If my memory is correct, people did try to tell Rumsfeld more troops would be needed. He clung innocently to his "smaller, more technologically superior" approach while those who had a good idea of what they'd really face weren't convinced. This is the kind of mistake we cannot afford again.

A well written, if lengthy discourse. I missed the BLUF, or even a BLATE.
--a large, all professional military (as opposed to just the officer corps) is new; looking at it historically is less useful than it might be thought to be.

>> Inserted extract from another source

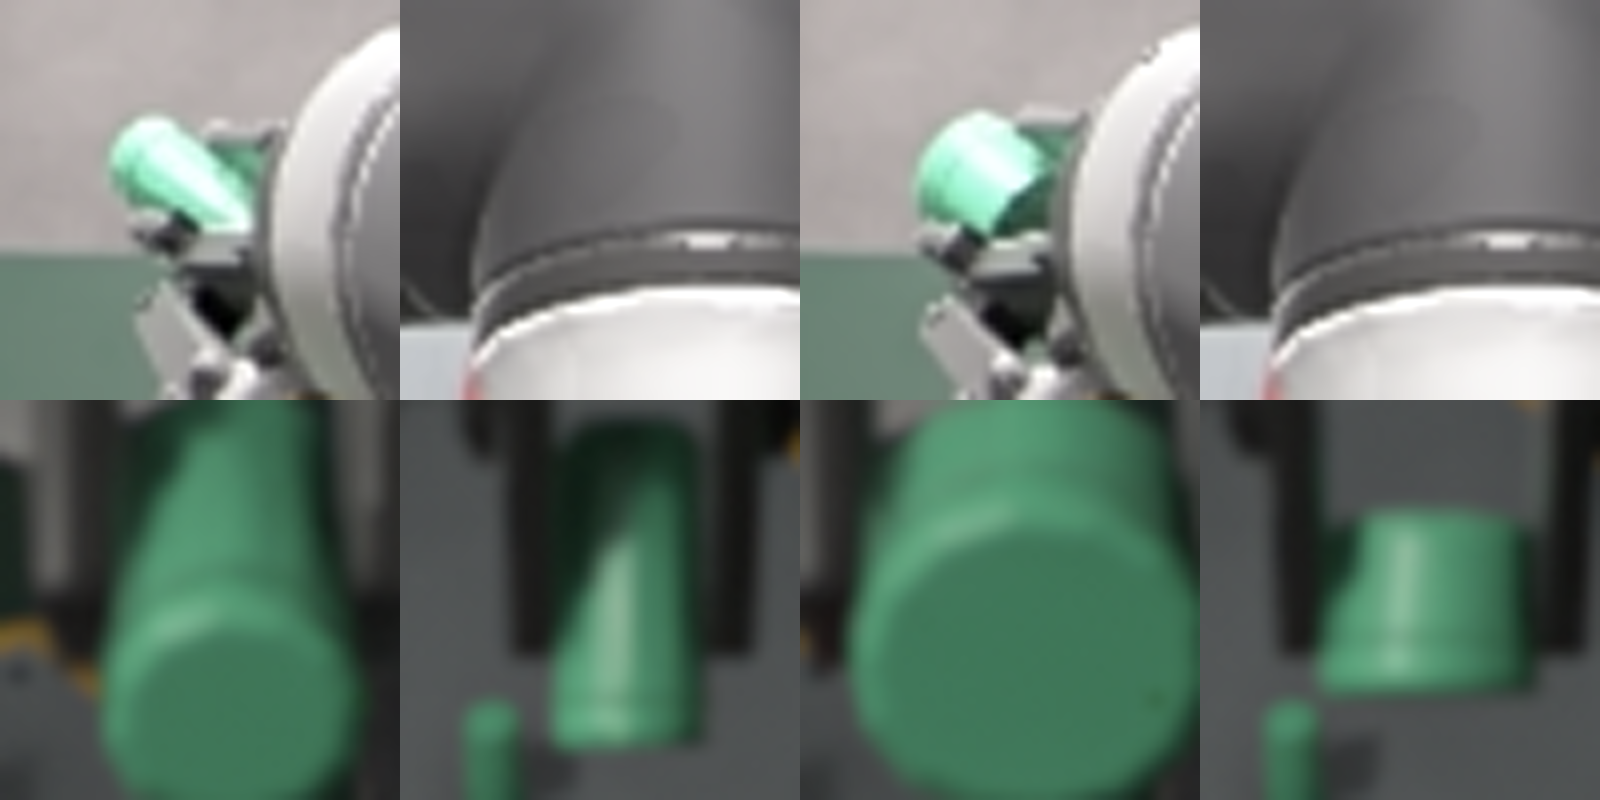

--I question whether "politization of the military" is a precise label for a trend I personally would say is " an increasing interest in politics This reflects both the greater education level of the modern soldier and the greater awareness of the impact that politics has on them. This started in the 90's when OPTEMPO greatly increased while resources were greatly decreased".

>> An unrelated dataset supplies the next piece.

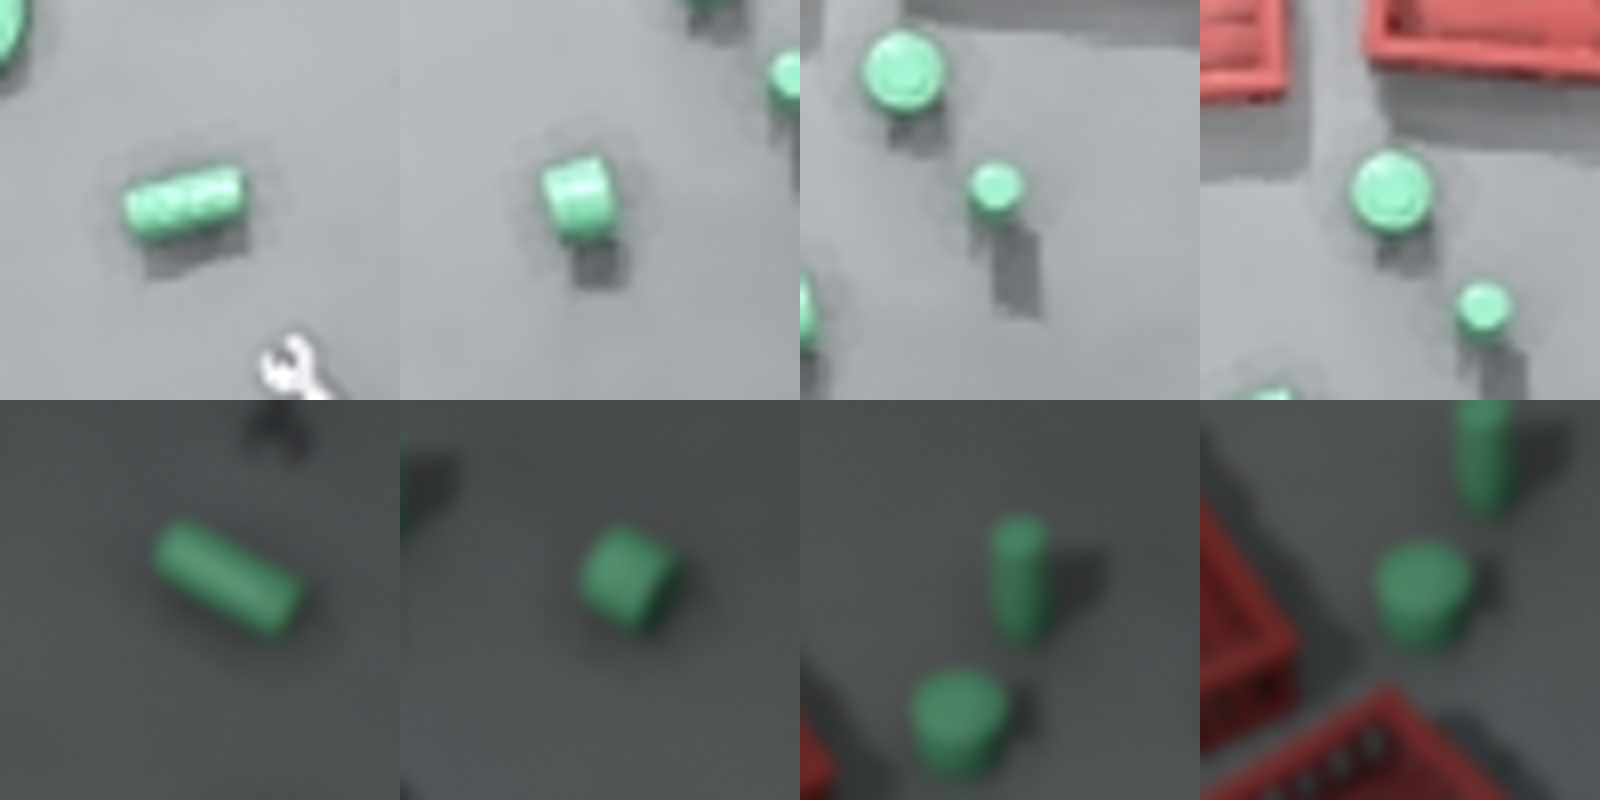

--I personally despise the using interchangeably of "the military" with terms that more accurately are: the active duty officer corps (which has not been monolithic and has become less so during my 27 years of commissioned service); the active duty and retired officer corps (still less monolithic), the Pentagon (run by civilians as anyone who has worked high level policy knows), the military-industrial complex (still around and stronger than ever but which includes only a small number of senior military officers found on the service staffs and procurement headquarters), and the military profession, which may or not include all the above plus more.
--The alignment of many of the officer corps with the Republican Party is, I would argue, by default. Inherently conservative, as all professional organizations are (just look at teachers or doctors and their attitudes towards change), and given the disappearance of a conservative wing in the Democratic Party, where else would they go?
--I agree completely with "Personally and professionally, it would be my preference to see the generals , upon retirement, to remain "retired" in their future participations in the politics of war policy -- to caveat their advice-givings and punditry to that of a retired citizen's opinions, and to make every attempt to dissuade the general public of their interpretation of them and what they have to offer as the representation of the military profession". But, given the ego and ambition required to achieve GO/FO rank, I think it unlikely for the average (as opposed to, say, the Gary Luck's) retired GO/FO to give up access to attention and privilage.
Now I am rivaling you in length, and will sign off.